And now I’m back from the Morris Science March!

We had a good turnout of about 220 people (or 4.4% of the population of Morris). Percentage-wise, we probably had more representation than the big march in Washington DC.

We’d also coupled the march to our Undergraduate Research Symposium, which was also a major success.

Now all we have to do is keep pushing forward to get the Denialist-in-Chief out of office.


  1. chigau (違う) says

    I don’t know how many people were there, I’ll guess 300.
    It was +1°C with blowing snow, so not bad.

  2. slithey tove (twas brillig (stevem)) says

    Not official count, my impression of Boston attendance was at least a few thousand (include grains of salt as desired). Only listened to one of the several speakers. One of the cosmologists working a MIT, who searches for the oldest stars. She is also an immigrant from Germany and spoke eloquently about how imports are important: imports of people, imports of ideas, etc, We are all imports fundamentally, so there is absolutely no reason to inhibit imports from occurring. (with strong silent implications of the recent travel bans).
    There were many clever protest signs to accompany the event. one was in equation form “m a sqrt(16) (delta symbol)” translates to “force for change” [smart alek] also “alternative facts are sqrt(-1)” meaning “imaginary”
    all in all, quite a fun day.
    warning: do not reed 45’s tweet referring to Earth Day, liable to cause vomiting.

  3. says

    Just got back from the Houston march; I’m not good at estimating crowd sizes but it was huge (or maybe a should say “yuge”. Bigly.) Unfortunately I wasn’t able to get many pictures of the signs but some of my favorites were “Because you can’t pray this shit into space” (next to a picture of a rocket) and “Girls just want to have fun(ding for their research.)” Also a couple that I really identified with personally:”I hate misinformation more than I hate crowds” and “The situation is so dire even the introverts are marching.”

  4. KG says

    The march in Edinburgh was attended by at least 1,000 people (my estimate). There was a very welcome empnhsis on diversity, inclusiveness, and international collaboration. (Among other threats to science, in the UK, Brexit looms large, because of threats to make it harder for foreigners – EU or not – to work here, and the threat of losing EU funding.) Pictures here.
    Good placards:
    “What do we want?”
    “Evidence-based policy!”
    “When do we want it?”
    “After peer review!”

    When life gives you lemons,
    Construct a crude electrochemical battery

    as well as the more obvious “Evidence Trumps Lies”, etc.

  5. antigone10 says

    The St. Paul one was a pretty healthy size (10K according to Star Tribune, 50K according to Fox). I only stayed for the march (big crowds put me on edge) but I do think it was probably more than 10K. There was also the “Kids for Climate Change” march that morning.

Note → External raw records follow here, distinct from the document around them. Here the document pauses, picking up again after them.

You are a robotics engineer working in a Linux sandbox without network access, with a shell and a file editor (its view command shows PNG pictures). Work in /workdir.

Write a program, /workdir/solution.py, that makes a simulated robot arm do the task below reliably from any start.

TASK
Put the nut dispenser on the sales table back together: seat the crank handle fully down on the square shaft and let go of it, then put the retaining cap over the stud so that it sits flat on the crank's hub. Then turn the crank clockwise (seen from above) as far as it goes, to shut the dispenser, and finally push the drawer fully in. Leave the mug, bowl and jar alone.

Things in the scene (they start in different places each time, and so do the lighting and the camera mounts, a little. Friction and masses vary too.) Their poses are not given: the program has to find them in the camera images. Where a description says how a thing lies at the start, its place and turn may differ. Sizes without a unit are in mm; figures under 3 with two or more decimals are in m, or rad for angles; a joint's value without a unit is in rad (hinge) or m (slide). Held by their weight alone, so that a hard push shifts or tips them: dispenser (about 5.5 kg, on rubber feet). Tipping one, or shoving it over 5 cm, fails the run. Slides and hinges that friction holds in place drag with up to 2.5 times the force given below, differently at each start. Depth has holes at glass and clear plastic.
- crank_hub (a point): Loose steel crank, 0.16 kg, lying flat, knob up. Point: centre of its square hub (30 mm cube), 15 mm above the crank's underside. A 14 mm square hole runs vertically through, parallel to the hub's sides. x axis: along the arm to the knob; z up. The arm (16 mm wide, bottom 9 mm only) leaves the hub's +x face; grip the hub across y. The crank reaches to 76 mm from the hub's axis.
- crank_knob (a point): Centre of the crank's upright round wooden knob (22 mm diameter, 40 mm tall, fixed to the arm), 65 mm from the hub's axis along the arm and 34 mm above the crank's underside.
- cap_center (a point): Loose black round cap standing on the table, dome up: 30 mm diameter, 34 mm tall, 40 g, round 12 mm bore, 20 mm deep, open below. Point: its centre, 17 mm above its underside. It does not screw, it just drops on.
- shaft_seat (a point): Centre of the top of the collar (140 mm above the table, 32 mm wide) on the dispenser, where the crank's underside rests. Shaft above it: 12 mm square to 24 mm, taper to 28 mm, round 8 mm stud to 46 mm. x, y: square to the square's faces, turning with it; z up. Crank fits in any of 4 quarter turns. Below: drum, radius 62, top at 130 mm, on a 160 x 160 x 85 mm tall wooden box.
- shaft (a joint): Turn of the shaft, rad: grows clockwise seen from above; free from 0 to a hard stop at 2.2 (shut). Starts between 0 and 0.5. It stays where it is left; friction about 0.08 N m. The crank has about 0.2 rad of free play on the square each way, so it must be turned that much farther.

    I was a little surprised by the number of families that came. It seemed like a parade more than a march.

  6. Pierce R. Butler says

    Several hundred turned out for the march in Gainesville (home of Univ of Florida); I never got to a vantage point suitable for counting.

    Since the event was organized by students, they apparently had little choice but to give the first and longest speaking spot to UF’s anti-environmentalist – and boring – veep for research. He got 15 minutes; the local school board member who spoke got 2.

    Some of my favorite signs: “Defiance for Science” and (worn by a dog): “Got Parvo? Me neither. Thanks, science!” Several marchers wore pink & yellow-gray knitted brain caps.

    Hemant Mehta also has a nice anthology of M4S signs.

  7. Kevin Karplus says

    Santa Cruz, CA had about 4000 marchers (about 7% of the population of the city). There were not as many college students as one might expect, but more children and retired people than most marches get.